- Born: James Dhikusooka 11 November 1926 Namungalwe, Iganga District, Uganda
- Died: 29 January 2012 (aged 85) Nakasero Hospital, Kampala, Uganda
- Education: Imperial College of Science, Technology and Medicine
- Occupations: Engineer, politician
- Years active: 1956–2012
- Title: Former Cabinet Minister of Works and Transport

= James Zikusoka =

Ugandan politician

James Mbuzi Nyonyintono Zikusoka (11 November 1926 – 29 January 2012) was a Ugandan civil engineer, who served as the Cabinet Minister of Works and Transport from 1971 until 1972.

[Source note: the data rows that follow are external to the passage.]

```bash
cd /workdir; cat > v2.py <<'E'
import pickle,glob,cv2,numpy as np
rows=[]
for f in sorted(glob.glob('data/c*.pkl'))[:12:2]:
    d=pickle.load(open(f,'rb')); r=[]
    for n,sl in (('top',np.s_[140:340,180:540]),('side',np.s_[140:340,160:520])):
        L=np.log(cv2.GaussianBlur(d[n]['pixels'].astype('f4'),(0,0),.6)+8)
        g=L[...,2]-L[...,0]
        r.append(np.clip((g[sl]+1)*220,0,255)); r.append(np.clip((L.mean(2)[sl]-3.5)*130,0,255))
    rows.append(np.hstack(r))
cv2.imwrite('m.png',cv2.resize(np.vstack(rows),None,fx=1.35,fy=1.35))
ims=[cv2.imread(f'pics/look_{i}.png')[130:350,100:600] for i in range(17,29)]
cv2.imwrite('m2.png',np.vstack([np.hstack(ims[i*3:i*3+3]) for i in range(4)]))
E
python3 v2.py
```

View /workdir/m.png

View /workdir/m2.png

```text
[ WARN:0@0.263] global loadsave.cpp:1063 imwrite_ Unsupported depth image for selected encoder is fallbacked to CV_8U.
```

==Background and education==
Zikusoka was born on 11 November 1926, in present-day Iganga District, Busoga sub-region, in the Eastern Region of Uganda. He attended local primary schools before he entered Busoga College Mwiri, where he completed his O-Level and A-Level education, graduating in 1947. He served as a prefect at the all-boys boarding school. Later he trained as a civil engineer.

==Engineering career==
After his training as an engineer, Zikusoka was hired as the town engineer for Jinja Town, the first African to serve in that position. He was part of the team that designed the roads and streets in the town. In honor of his service to the town, a road, Engineer Zikusoka Road, was named after him, by Jinja Municipal Council. By 1969, he had risen to the position of Permanent Secretary in the Ministry of Works in the government of Uganda.

==Political career==
In 1971, when Idi Amin overthrew the first government of Milton Obote, he named James Zikusoka as the Minister of Works, Communications and Housing in his first cabinet. However, when forces aligned to Milton Obote launched a botched attempt to overthrow Idi Amin, the dictator fired all cabinet ministers that he did not trust, Zikusoka included. Zikusoka sought political refugee in Kenya, and then later joined the United Nations Development Program and served as a consultant in New York City and Saudi Arabia, then for the Commonwealth Secretariat in Barbados until Amin was overthrown in 1979. He served as Uganda's high commissioner to the United Kingdom, appointed to that position by Godfrey Binaisa, the then newly appointed President of Uganda in 1979. Later, from 1993 until 1997, Zikusoka served as the chairman of the Public Service Commission.

==Religious career==
In 1988, Zikisoka was ordained a deacon in Christ the King Cathedral at Bugembe. The following year, he was elected as reverend, canon and dean of the cathedral. He also helped with civil repairs to the physical building and purchased and financed the installation of a church organ out of his own pocket.

==Death==
Zikusoka died on 29 January 2012, at Nakasero Hospital, in the country's capital, Kampala. He was interned at his ancestral home at Namungalwe, in Iganga District. He was survived by a widow and six of his seven children.